Особенно ужасает меня положение юбиляра, вынужденного выслушивать хвалебные речи. Оно хуже положения мертвеца. Латинская поговорка гласит: «De mortuis aut bene, aut nihil» (о мертвых либо хорошо, либо ничего). С юбиляром еще хуже: тут уже и выбора nihil не остается.
На этот раз я сделал все, чтобы избежать чествования. Позвонил в ректорат, в партком, просил отменить юбилей, ссылаясь на плохое самочувствие. Мне пошли навстречу. Но сотрудники кафедры — черт возьми! — застали меня врасплох. Пришли домой, и деться мне было некуда. Кравцов говорил речь, а Нина держала под мышкой большой картонный футляр. Я еще не знал, что в этом футляре часы, что мне привели компаньона и собеседника на многие ночи, на весь остаток жизни…
Футляр все время соскальзывал вбок, и Нина его поправляла. А Кравцов говорил, говорил… Удивительно автоматизированная речь. Так, вероятно, будут говорить машины, когда обучатся, — по штампам, как по роликам: «Вы, крупный ученый, талантливый педагог, заботливый руководитель, которому каждый из нас так многим обязан (и атат, и атат, и атат)… Приветствуя вас в день вашего славного юбилея, мы, коллектив кафедры, ваши товарищи и ученики (и атат, и атат, и атат)…» Я слушал и чувствовал себя хуже покойника.
Кравцов говорил, а футляр на боку у Нины все соскальзывал в сторону, она его поправляла с досадой, закусив нижнюю губу белой полоской зубов, из которых один, торчащий, был к тому же темней других (эта нестройность зубов почему-то меня трогает).
А Кравцов все говорил… Вдруг она сказала: «Как хотите, я больше не могу их держать. Кончайте торжественную часть, давайте мы их повесим».

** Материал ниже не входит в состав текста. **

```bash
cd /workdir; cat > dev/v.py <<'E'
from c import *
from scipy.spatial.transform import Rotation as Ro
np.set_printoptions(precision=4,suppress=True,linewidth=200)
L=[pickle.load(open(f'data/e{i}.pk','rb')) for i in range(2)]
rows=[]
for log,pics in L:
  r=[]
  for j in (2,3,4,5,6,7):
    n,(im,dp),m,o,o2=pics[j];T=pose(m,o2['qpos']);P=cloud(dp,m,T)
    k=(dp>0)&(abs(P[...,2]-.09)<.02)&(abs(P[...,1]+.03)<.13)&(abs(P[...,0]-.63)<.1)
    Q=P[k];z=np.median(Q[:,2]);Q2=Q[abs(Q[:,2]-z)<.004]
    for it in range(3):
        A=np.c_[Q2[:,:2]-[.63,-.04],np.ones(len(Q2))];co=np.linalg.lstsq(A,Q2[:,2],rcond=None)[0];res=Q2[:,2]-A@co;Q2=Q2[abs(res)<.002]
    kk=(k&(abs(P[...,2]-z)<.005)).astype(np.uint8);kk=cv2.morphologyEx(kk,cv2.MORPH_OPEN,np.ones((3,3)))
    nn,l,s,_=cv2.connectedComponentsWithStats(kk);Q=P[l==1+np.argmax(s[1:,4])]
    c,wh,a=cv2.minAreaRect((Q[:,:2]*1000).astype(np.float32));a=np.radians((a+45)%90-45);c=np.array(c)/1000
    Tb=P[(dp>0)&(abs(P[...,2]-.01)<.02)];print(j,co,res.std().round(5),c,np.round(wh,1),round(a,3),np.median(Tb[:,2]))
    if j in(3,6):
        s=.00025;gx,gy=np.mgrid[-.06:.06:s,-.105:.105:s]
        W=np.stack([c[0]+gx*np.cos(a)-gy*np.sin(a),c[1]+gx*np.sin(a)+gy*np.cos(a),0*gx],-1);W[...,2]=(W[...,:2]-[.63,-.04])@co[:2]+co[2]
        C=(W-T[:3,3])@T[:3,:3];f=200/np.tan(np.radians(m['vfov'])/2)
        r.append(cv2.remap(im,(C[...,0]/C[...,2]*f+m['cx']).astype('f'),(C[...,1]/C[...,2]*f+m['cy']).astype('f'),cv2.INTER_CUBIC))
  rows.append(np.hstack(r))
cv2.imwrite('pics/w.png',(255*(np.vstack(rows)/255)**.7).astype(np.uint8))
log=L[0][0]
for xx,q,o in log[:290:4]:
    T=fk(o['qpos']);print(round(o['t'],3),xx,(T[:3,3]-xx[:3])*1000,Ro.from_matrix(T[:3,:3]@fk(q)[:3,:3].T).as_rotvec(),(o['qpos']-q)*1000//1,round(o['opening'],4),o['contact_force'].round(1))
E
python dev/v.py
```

Все засмеялись, Кравцов забулькал, как раковина, из которой уходит вода. Из футляра вынули часы и стали их вешать на стенку. Рубакин принес табурет, влез на него и прежде всего уронил часы. Они упали со смертным стоном, но, по странности, остались целы. В стену вбили костыль, укрепили на нем часы, проверили ход, бой. Нина сказала: «Слава богу, идут». Терновский пошутил: «Теперь вы не будете опаздывать на лекции» — и вызвал смех (все знают, что я никогда не опаздываю). Лидия Михайловна, чуть не упавшая в обморок при падении часов, смотрела на меня красивыми грустными глазами («раб без права на амнистию», — вспомнил я). Элла Денисова поцеловала меня «от комсомольской организации». И тут, старый дурак, я заплакал.
Пили вино, ими же принесенное. Стульев не хватило — молодежь расселась на полу. Дарья Степановна сурово стояла в дверях и всего происходящего не одобряла: «Сказали бы за два, придете люди людьми, я бы пирогов, срам, а то как на паперти нищие». Нину она вообще не любит, называет ее «эта ваша, из гончих». Осуждает: «Троих родила, а пуза не нажила. Хоть махонькое, а надо».